MAGNETIC TRIP ELEMENT

A magnetic trip element circuit breaker uses an electromagnet in series with the circuit load as in figure 2-20. With normal current, the electromagnet will not have enough attraction to the trip bar to move it, and the contacts will remain closed as shown in figure 2-20, view A. The strength of the magnetic field of the electromagnet increases as current through the coil increases. As soon as the current in the circuit becomes large enough, the trip bar is pulled toward the magnetic element (electromagnet), the contacts are opened, and the current stops, as shown in figure 2-20, view B.

Figure 2-20. - Magnetic trip element action; Closed contacts;

The amount of current needed to trip the circuit breaker depends on the size of the gap between the trip bar and the magnetic element. On some circuit breakers, this gap (and therefore the trip current) is adjustable.

THERMAL-MAGNETIC TRIP ELEMENT

The thermal trip element circuit breaker, like a delay fuse, will protect a circuit against a small overload that continues for a long time.

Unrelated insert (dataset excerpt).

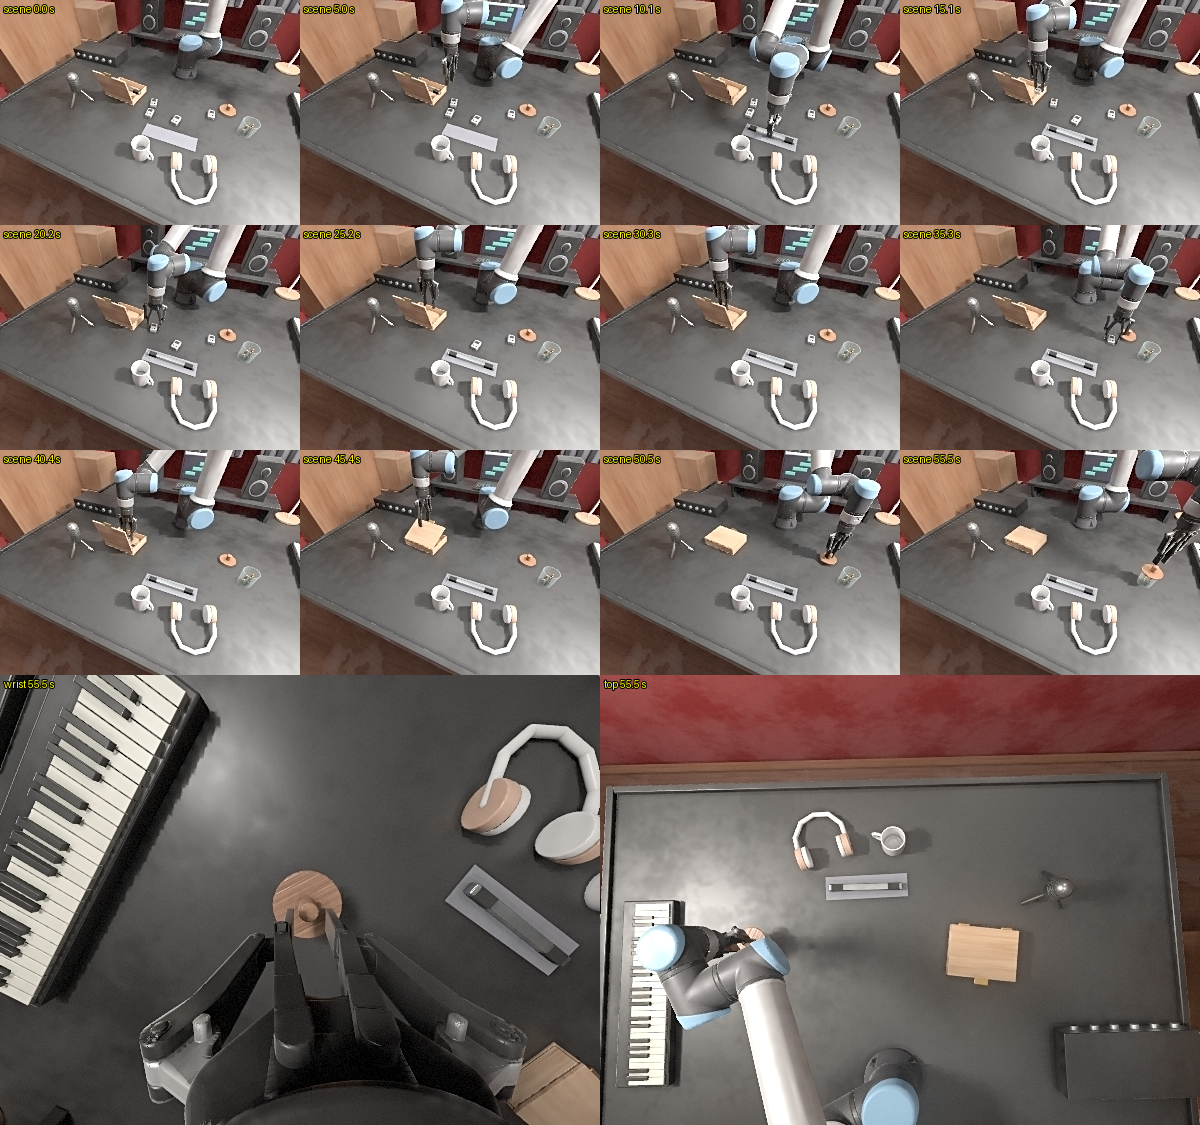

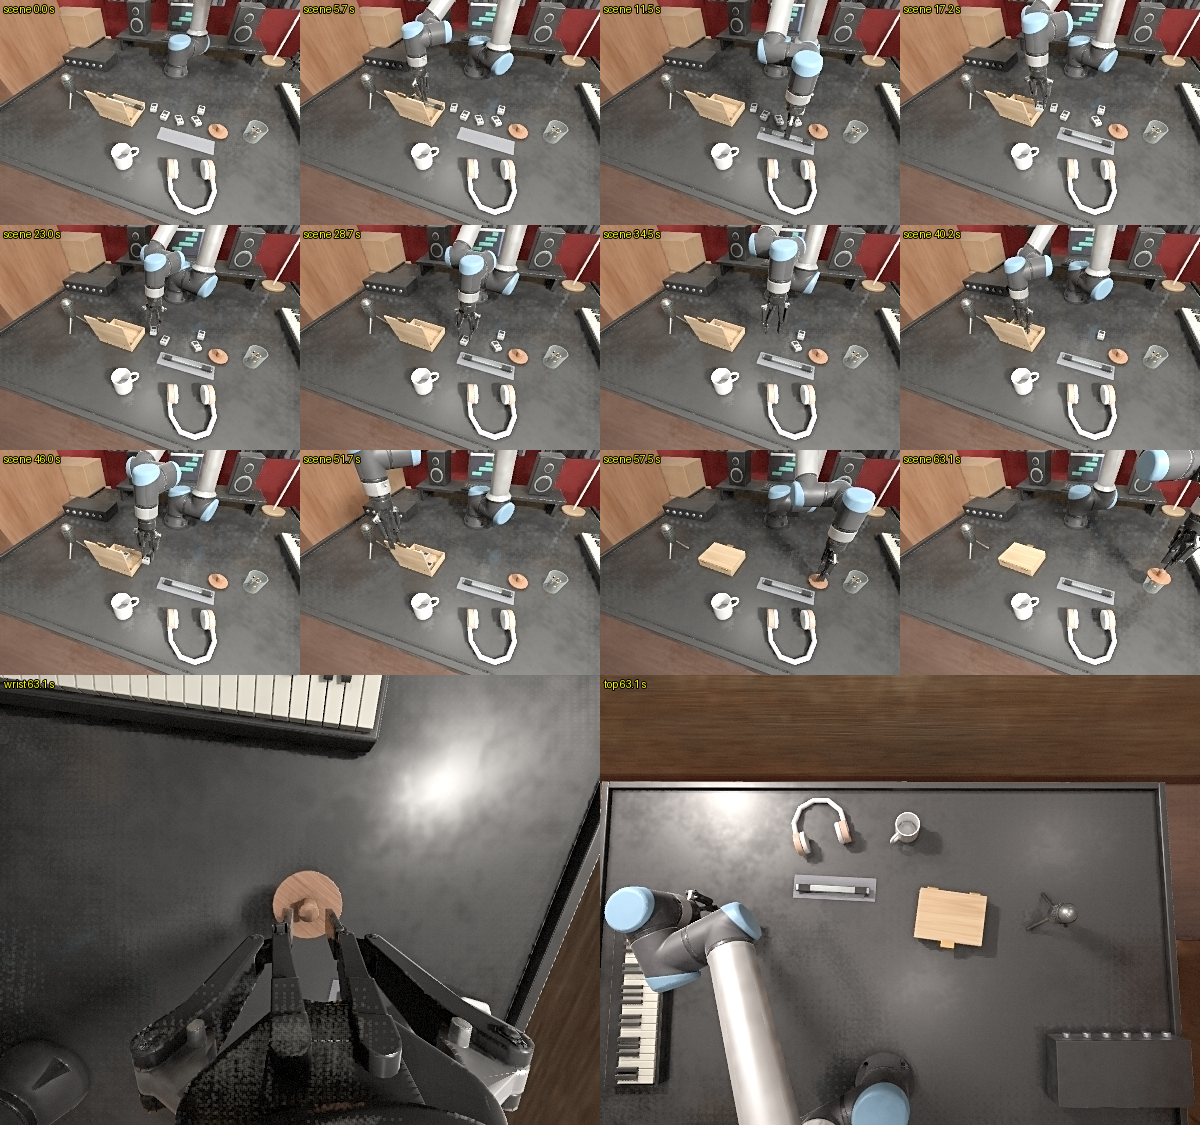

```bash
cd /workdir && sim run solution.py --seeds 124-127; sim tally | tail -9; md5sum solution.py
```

The larger the overload, the faster the circuit breaker will trip. The thermal element will also protect the circuit against temperature increases. A magnetic circuit breaker will trip instantly when the preset current is present. In some applications, both types of protection are desired. Rather than use two separate circuit breakers, a single trip element combining thermal and magnetic trip elements is used. A thermal-magnetic trip element is shown in figure 2-21.

Figure 2-21. - Thermal-magnetic element action:

In the thermal-magnetic trip element circuit breaker, a magnetic element (electromagnet) is connected in series with the circuit load, and a bimetallic element is heated by the load current. With normal circuit current, the bimetallic element does not bend, and the magnetic element does not attract the trip bar, as shown in figure 2-21, view A.

If the temperature or current increases over a sustained period of time, the bimetallic element will bend, push the trip bar and release the latch. The circuit breaker will trip as shown in figure 2-21, view B.

If the current suddenly or rapidly increases enough, the magnetic element will attract the trip bar, release the latch, and the circuit breaker will trip, as shown in figure 2-21, view C. (This circuit breaker has tripped even though the thermal element has not had time to react to the increased current.)